The analysis yielded “robust” results: “We consistently find declines in suicides following the adoption of charter schools,” equivalent to a 10 percent decrease in the suicide rate for 15-19 year olds. The researchers found some reduction in suicides among students attending private schools after receiving opportunity scholarships (also known as vouchers). However, the results in the scholarship group did not rise to the level of statistical significance—possibly because scholarship programs are less developed than charter programs, with more recent origins and fewer student participants.
The researchers also examined how school attendance impacts the self-reported mental health of former students in adulthood, using a decades-long study of students aged 12-18 in 1997. Students who attended private school in 1997 were between 1.9-2.9 percentage points less likely to have a mental health condition in their late 20s and early 30s, based on a survey conducted in 2013.
Why School Choice Improves Mental Health
In putting the first-of-its-kind study in context, the researchers offered some possible explanations for why school choice can improve mental health. For starters, private schools and charter academies often put more emphasis on character, thereby discouraging bullying behaviors. The authors also noted that, for students bullied in traditional public schools due to their love of a specific subject—say, performing arts or science—moving to a private school focused on that subject would place them among like-minded students, alleviating a source of stress.

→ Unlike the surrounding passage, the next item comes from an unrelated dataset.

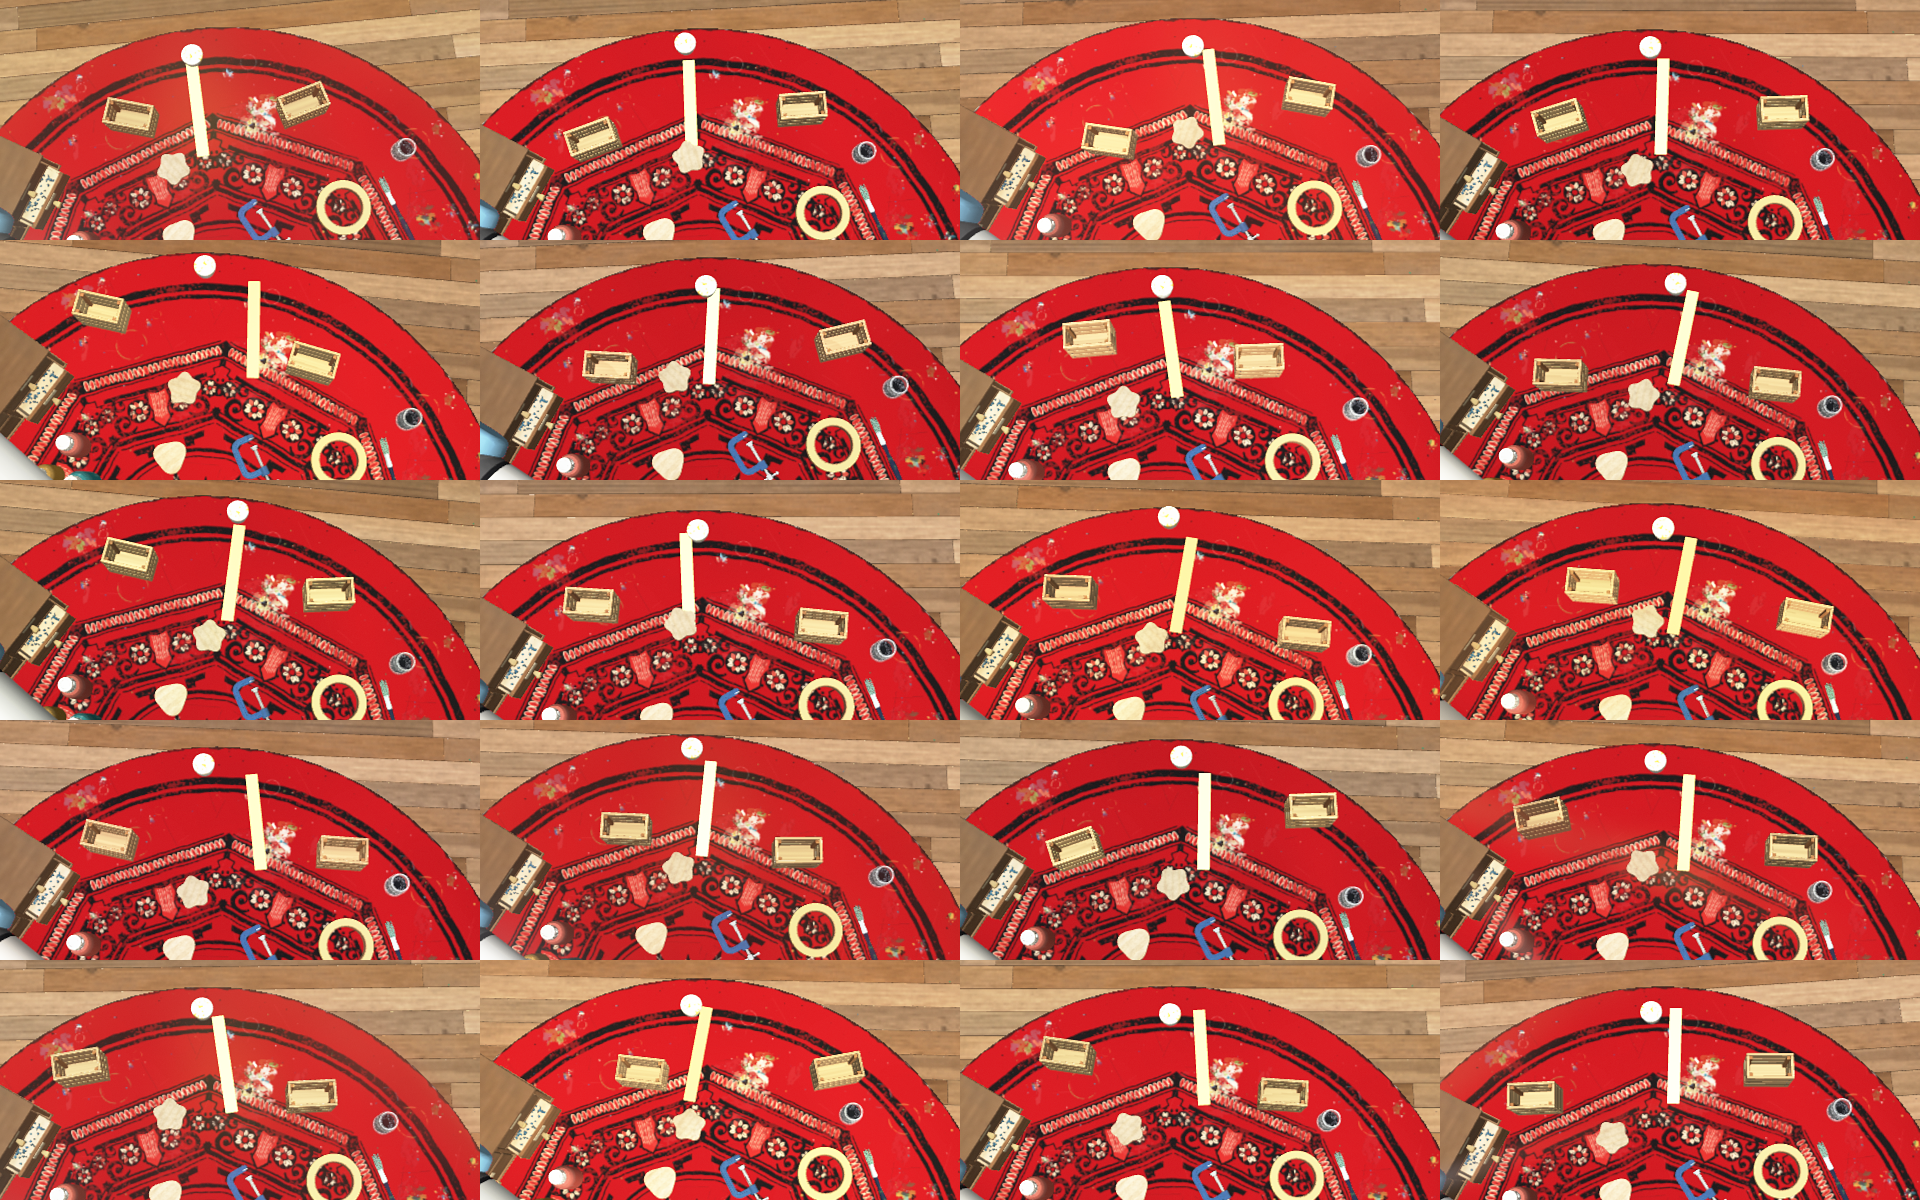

The authors also note the most obvious explanation for why school choice could improve student mental health: Parents and families get to pick the school that works best for their children—placing them in the best environment to succeed. Private schools in particular also face competitive pressures, because parents who do not feel their child is receiving an education worth their tuition dollars will enroll their children elsewhere.
All told, these beneficial effects on student mental health more than offset any added stress from a more intense academic environment, or the beneficial effects of higher spending by public schools (most of which has gone towards administrative staff rather than teaching). As the analysts conclude: “School choice improves mental health….As public attention focuses on the mental health of adolescents in the United States, the results imply that increased school choice advances the public goal of improving mental health outcomes.”
Put Children First
The results of this study provide yet another data point for policymakers to bolster the case for expanding school choice. On the state level, lawmakers should work to expand opportunity scholarship programs in their 2021 legislative sessions. In Washington DC, Joe Biden should rethink his newfound hostility towards charter schools, and instead come up with a platform that puts students’ needs—and not those of government bureaucrats or teachers’ unions—first.
Events over the past 12 months have put into stark relief the stakes of the education debate in this country. America’s youth need a better future than the current COVID-defined present—and the failed status quo of the past. School choice can help them, and us, get there.